UT Regents Approve $308M for UT Tyler Medical Education Building

Investment will improve health outcomes and enable new economic development

AUSTIN, Texas – The University of Texas Board of Regents today gave final authorization for design, development, and additional construction funding for the University of Texas at Tyler School of Medicine’s new Medical Education Building – approving a total project cost of $308 million for the facility. The UT Tyler School of Medicine will welcome its first cohort of students to campus in the summer of 2023 and the building is expected to be completed in March 2025.

“By approving the total project cost, design development and allocation of funds for the new Medical Education Building today, the regents are taking the next pivotal step in launching the UT System’s 7th medical school – one that is specifically dedicated to benefitting Northeast Texas for generations,” said Kevin P. Eltife, Chairman of the UT Board of Regents.

The Medical Education Building, a planned five-story, nearly 248,000-square-foot facility, will support interdisciplinary education for graduate medical students, resident training, and nursing, and aid as part of a medical education program expansion throughout the UT Health East Texas Health System.

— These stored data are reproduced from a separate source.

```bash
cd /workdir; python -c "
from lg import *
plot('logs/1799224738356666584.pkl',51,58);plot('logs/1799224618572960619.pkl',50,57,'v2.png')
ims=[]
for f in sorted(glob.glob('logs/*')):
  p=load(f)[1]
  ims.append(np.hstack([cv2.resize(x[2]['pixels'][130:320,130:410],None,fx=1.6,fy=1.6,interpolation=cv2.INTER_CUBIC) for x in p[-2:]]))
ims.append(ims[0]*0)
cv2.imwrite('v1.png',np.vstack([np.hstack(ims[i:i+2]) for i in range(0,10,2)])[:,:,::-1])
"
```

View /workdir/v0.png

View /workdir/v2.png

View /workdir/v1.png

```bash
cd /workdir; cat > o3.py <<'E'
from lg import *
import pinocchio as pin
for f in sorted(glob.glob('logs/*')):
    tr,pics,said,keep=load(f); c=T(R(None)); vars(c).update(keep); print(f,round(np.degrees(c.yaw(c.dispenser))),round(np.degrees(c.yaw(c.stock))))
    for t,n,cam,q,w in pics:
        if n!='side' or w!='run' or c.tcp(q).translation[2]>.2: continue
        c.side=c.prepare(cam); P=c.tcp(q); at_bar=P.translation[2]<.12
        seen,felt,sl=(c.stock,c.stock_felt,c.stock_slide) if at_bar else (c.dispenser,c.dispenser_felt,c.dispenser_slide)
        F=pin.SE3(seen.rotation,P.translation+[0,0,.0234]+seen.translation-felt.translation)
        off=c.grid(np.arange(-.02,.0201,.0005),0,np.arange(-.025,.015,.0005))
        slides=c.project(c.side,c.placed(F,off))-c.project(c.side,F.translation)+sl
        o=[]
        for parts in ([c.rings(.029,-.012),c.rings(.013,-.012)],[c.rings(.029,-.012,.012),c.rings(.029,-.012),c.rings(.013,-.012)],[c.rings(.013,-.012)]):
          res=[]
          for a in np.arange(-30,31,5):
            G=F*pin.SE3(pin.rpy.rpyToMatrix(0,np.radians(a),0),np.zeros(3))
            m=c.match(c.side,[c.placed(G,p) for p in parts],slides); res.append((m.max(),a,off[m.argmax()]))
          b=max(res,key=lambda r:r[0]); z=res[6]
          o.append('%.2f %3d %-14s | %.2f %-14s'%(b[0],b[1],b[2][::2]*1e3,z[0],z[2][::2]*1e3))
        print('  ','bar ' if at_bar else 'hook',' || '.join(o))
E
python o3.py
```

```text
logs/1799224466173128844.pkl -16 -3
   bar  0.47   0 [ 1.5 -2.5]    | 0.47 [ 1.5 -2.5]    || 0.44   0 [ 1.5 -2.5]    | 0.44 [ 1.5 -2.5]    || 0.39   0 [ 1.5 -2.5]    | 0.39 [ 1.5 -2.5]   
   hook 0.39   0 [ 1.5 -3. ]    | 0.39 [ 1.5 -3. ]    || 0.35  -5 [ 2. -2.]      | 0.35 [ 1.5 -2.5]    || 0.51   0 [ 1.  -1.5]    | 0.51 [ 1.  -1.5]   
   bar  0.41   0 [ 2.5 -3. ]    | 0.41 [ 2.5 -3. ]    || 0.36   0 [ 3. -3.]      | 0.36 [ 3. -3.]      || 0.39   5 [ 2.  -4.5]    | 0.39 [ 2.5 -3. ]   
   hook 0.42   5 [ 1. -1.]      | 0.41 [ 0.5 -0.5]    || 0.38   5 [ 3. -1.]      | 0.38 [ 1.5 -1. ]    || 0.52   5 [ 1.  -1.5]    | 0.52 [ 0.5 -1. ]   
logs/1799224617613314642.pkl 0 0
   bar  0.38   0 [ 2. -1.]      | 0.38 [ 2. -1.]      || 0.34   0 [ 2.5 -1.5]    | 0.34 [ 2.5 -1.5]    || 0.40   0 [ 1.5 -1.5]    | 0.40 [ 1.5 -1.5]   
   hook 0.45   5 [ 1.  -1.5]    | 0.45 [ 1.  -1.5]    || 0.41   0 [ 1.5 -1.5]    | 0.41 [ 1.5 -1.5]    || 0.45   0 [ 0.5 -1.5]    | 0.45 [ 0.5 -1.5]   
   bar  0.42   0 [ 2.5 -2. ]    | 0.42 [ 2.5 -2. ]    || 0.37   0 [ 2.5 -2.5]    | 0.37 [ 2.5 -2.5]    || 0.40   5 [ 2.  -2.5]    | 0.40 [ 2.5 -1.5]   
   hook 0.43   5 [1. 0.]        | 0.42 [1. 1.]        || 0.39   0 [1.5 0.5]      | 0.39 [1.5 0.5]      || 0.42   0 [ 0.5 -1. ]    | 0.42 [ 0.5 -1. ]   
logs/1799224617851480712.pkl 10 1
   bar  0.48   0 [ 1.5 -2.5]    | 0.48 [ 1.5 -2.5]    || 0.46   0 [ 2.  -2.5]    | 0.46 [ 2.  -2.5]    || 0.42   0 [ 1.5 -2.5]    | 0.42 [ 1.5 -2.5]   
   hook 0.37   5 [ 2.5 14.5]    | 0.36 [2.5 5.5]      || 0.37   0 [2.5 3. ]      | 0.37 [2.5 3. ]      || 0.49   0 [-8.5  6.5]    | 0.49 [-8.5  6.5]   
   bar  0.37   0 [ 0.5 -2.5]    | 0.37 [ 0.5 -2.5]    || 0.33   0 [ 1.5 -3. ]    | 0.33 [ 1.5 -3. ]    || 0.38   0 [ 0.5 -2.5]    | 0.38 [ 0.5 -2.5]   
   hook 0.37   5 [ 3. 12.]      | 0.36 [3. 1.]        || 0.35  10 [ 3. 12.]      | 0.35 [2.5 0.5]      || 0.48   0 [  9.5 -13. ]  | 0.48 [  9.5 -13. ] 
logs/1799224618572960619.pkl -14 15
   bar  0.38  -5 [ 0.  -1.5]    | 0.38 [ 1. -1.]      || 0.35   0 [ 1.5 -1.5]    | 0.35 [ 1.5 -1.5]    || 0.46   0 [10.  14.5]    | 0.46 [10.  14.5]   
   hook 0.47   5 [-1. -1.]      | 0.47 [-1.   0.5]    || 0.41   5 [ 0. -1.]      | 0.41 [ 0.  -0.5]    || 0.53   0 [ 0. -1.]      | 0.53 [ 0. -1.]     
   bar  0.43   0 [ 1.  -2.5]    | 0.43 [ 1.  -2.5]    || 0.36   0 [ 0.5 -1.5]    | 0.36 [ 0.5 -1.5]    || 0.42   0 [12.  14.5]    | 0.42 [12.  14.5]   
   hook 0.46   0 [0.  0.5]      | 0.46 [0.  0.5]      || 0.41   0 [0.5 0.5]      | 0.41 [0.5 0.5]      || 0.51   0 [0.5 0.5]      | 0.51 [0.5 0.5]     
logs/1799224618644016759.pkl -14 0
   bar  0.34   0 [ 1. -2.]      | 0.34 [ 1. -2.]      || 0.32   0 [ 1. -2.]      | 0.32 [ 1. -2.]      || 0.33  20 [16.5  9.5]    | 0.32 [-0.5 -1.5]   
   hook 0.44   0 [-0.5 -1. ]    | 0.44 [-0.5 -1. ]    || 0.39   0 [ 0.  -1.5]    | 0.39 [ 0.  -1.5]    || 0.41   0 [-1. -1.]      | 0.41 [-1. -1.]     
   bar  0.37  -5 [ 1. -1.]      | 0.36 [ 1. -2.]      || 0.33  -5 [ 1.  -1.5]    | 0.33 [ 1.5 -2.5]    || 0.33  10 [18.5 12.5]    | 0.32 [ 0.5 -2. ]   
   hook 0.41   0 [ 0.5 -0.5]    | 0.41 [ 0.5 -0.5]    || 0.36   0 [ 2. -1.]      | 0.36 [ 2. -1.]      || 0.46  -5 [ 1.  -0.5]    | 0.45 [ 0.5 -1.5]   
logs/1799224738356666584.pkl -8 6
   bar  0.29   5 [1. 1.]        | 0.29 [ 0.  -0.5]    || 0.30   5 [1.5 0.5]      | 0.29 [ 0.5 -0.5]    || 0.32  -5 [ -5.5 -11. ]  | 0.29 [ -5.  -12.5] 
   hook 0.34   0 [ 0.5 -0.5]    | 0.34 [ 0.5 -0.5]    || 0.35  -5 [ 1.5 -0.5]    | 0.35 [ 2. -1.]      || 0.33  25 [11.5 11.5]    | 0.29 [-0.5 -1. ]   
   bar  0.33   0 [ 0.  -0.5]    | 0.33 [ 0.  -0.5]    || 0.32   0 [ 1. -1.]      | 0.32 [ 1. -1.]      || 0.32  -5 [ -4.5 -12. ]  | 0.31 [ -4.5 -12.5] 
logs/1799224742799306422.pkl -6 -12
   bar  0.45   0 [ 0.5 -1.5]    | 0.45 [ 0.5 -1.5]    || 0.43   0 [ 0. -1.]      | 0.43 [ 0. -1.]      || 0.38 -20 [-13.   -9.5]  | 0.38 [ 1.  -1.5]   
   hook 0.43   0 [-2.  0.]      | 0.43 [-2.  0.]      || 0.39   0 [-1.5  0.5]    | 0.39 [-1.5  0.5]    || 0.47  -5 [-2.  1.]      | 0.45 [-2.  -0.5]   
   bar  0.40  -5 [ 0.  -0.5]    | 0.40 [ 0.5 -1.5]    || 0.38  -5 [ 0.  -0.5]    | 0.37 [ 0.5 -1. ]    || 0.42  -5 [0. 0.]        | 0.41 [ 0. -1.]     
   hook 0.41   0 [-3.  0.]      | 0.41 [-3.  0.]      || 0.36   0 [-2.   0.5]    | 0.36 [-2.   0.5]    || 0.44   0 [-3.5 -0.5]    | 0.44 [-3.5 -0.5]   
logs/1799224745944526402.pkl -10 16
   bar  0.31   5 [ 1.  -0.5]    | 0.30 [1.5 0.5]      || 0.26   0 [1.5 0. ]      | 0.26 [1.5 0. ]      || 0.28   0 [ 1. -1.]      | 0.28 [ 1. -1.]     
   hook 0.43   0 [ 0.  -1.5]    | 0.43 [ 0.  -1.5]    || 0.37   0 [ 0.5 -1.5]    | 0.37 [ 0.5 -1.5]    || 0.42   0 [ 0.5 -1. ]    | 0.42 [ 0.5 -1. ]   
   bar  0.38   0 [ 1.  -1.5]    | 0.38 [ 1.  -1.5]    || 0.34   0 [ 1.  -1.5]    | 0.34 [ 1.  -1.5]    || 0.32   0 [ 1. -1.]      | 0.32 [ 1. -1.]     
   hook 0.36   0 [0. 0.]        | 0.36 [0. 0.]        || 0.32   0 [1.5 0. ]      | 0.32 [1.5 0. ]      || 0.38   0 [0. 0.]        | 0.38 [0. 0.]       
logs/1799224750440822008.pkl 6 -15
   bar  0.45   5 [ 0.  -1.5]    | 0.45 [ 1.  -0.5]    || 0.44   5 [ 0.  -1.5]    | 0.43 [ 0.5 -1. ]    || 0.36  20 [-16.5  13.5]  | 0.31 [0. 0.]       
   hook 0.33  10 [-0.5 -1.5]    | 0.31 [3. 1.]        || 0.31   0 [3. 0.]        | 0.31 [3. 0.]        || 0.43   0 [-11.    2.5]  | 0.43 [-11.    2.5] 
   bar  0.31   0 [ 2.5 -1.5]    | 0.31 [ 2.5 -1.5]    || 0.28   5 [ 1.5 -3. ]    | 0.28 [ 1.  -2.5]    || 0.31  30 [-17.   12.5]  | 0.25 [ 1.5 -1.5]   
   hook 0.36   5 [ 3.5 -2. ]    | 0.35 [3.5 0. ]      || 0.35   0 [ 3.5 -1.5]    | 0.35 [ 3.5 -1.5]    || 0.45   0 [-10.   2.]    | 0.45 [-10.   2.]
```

In addition, the Medical Education Building will provide outpatient and specialty clinical services with exam rooms, specimen collection/processing, and imaging facilities.

“This facility provides the physical cornerstone of UT Tyler’s plan to train physicians and meet health care needs across the state, while also growing workforce opportunities and economic development in the region,” said UT System Chancellor James B. Milliken.

The Medical Education Building will be built in Tyler’s Midtown District and will connect via skybridge to the UT Health East Texas Hospital – allowing for hands-on learning of residents in the adjacent hospitals.  It is designed to have blended programming and clinical spaces for patient care, including women’s imaging, women’s health, diagnostic center, orthopedics, and sports medicine, pulmonary and a surgery center to support medical residents in the graduate medical education programs.

“I am immensely grateful to the UT System Board of Regents, Chancellor Milliken and our community of supporters who have been instrumental in the efforts to enhance health education for East Texas,” said UT Tyler President Kirk A. Calhoun.

The UT Tyler School of Medicine will be the first in northeast Texas, offering aspiring doctors a chance to train and practice without leaving the region. Capital projects funded over the next decade, including the new Medical Education Building, will ensure the new medical school has the right environment in place to draw and retain exceptional medical school faculty and students and enhance biomedical research and core residency programs.